As I read them, both authors continue to promulgate the old saw that science possesses an authority that can be used to direct, ground, or underpin policy decisions. We need to stop talking that way. Good policy results from a mélange of sound reasons for taking an action. As the political scientist Giandomenico Majone puts it: “The structure of [a policy] argument will typically be a complex blend of factual statements and subjective evaluations…. This unavoidable complexity makes any direct, informal testing of the argument quite impossible. Whatever testing is done must rely on a variety of standards that depend on the analytical methods employed, on the plausibility and robustness of the conclusions, and on agreed-upon criteria of adequacy and effectiveness.”
Again, policy-making is an exercise in judgment.

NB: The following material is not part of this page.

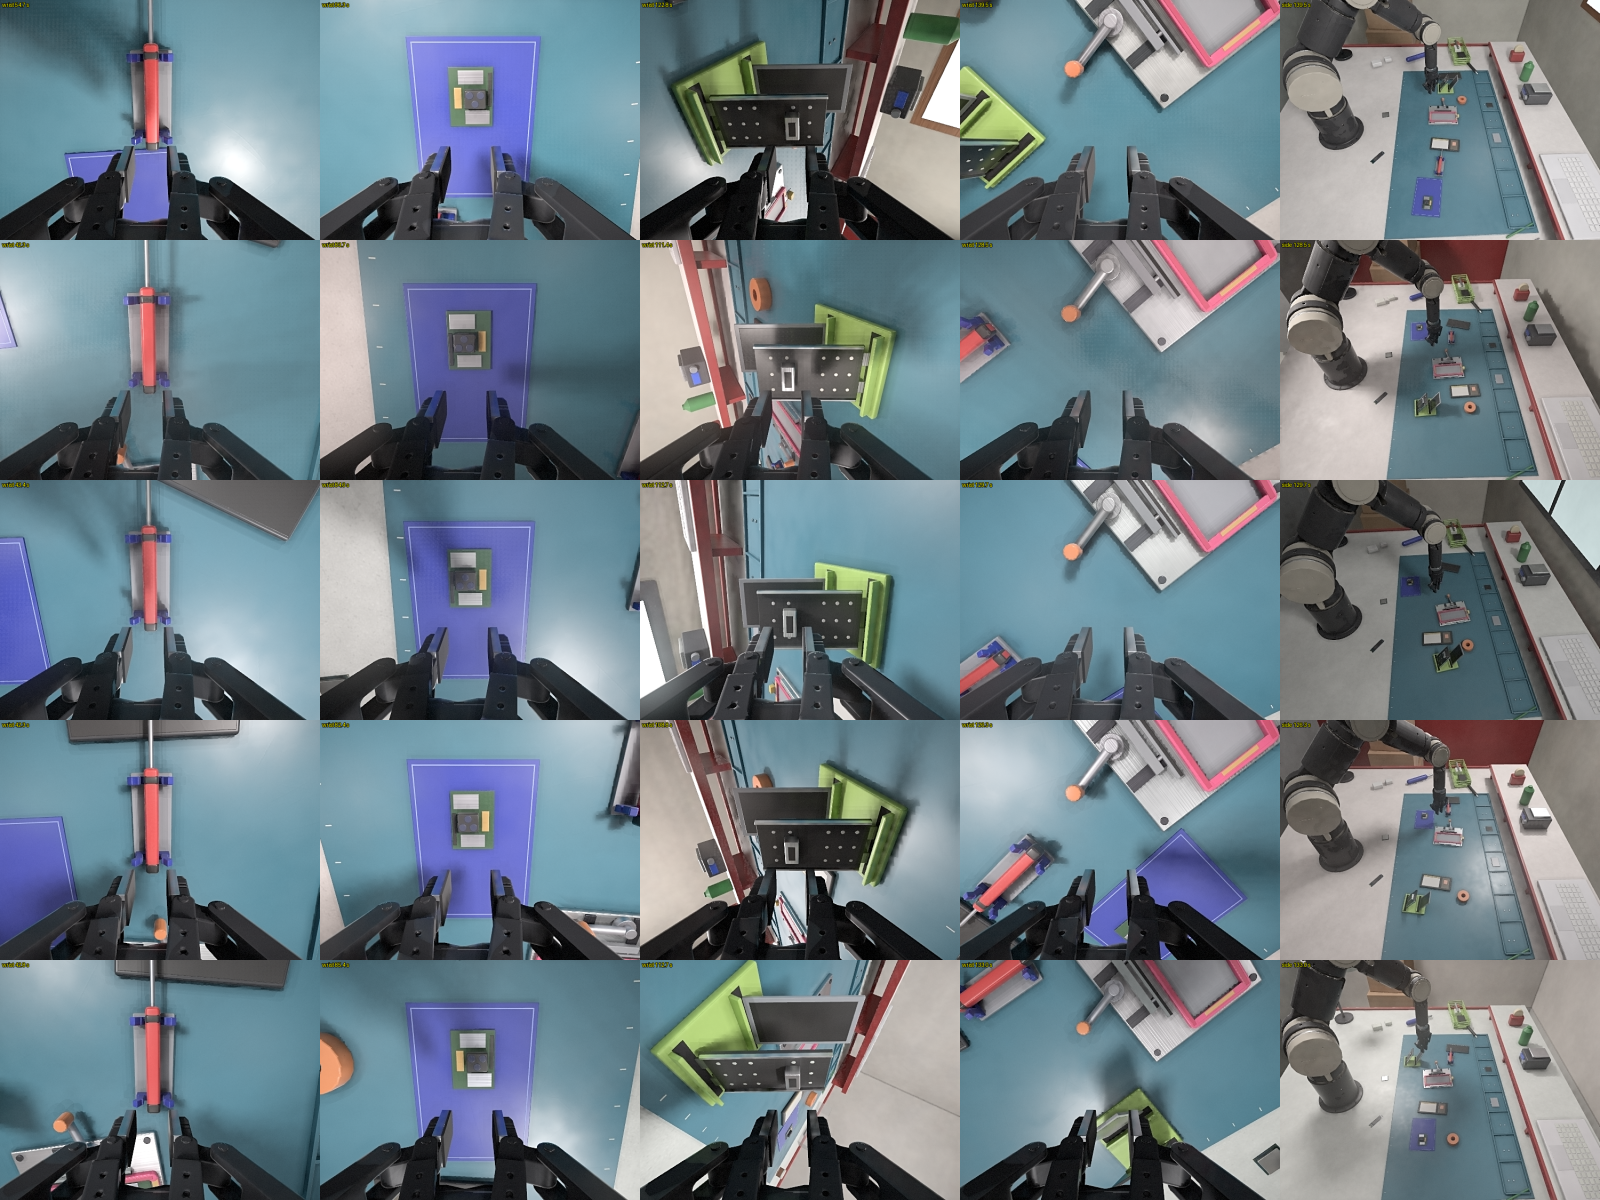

Does that mean that it’s okay to concoct fake science? Of course not; that would be dishonest. But we should stop trying to convince people that good science can somehow enshrine a policy with “objectivity” or “validity.” We should instead remind people that that the role of the discerning citizen requires critical reasoning across a wide range of considerations, perspectives, value judgments, and disciplines.
Why Trust Science? has an engaging interlocutional format, unfolding through a kind of dialectical exchange between Oreskes and a diverse group of commenters. One of her commenters—the social psychologist Jon Krosnick—observes that contemporary science suffers from “numerous inefficiencies … across many disciplines” and needs “dramatic reform.” Krosnick, in other words, does not share Oreskes faith in the self-reformative power of scientific interaction, observing that it is hard to imagine a scientist who is not subject to some type of extra-scientific motivation, including ambitions to become famous, win grants, get tenure, and be paid well. Writing in the Spring 2020 issue of this journal, the social scientists Stephen Turner and Daryl Chubin argue that “scientists are not free agents, but are part of a demanding and constraining system”; driven by quantitative accountability, this system “invites cheating, crowd-following, lapses in quality, and subservience to sponsors.” In other words, dicey science can come from anywhere.
Nuance and critique aside, I found myself mulling how committed Donald Trump voters would respond to either of these books. Would they buy one, would they finish reading it, would it change their thinking and make them more discerning consumers of media and political debates? Whereas the readers of this journal are connoisseurs of the science-policy assessment process, many other people are not. Although Michaels does explore some interesting policy changes to rein in the product defense industry, neither he nor Oreskes really explores how other remedies, such as changes in early education, informal education, or both, might help to inoculate the thinking public from the type of shenanigans that they describe in their books. I would have been especially interested to hear them reflect on the potential of the growing citizen science movement.
My critique notwithstanding, David Michaels and Naomi Oreskes have crafted a pair of deeply researched and highly readable books. Both deserve focused reading and extended consideration by thoughtful people. Both are spot-on relevant to the tenor of our times. I fear the most important battle of the day is not limited merely to the role of sound science in the formation and implementation of public policy, but rather in stemming the erosion of reason within the context of political deliberation.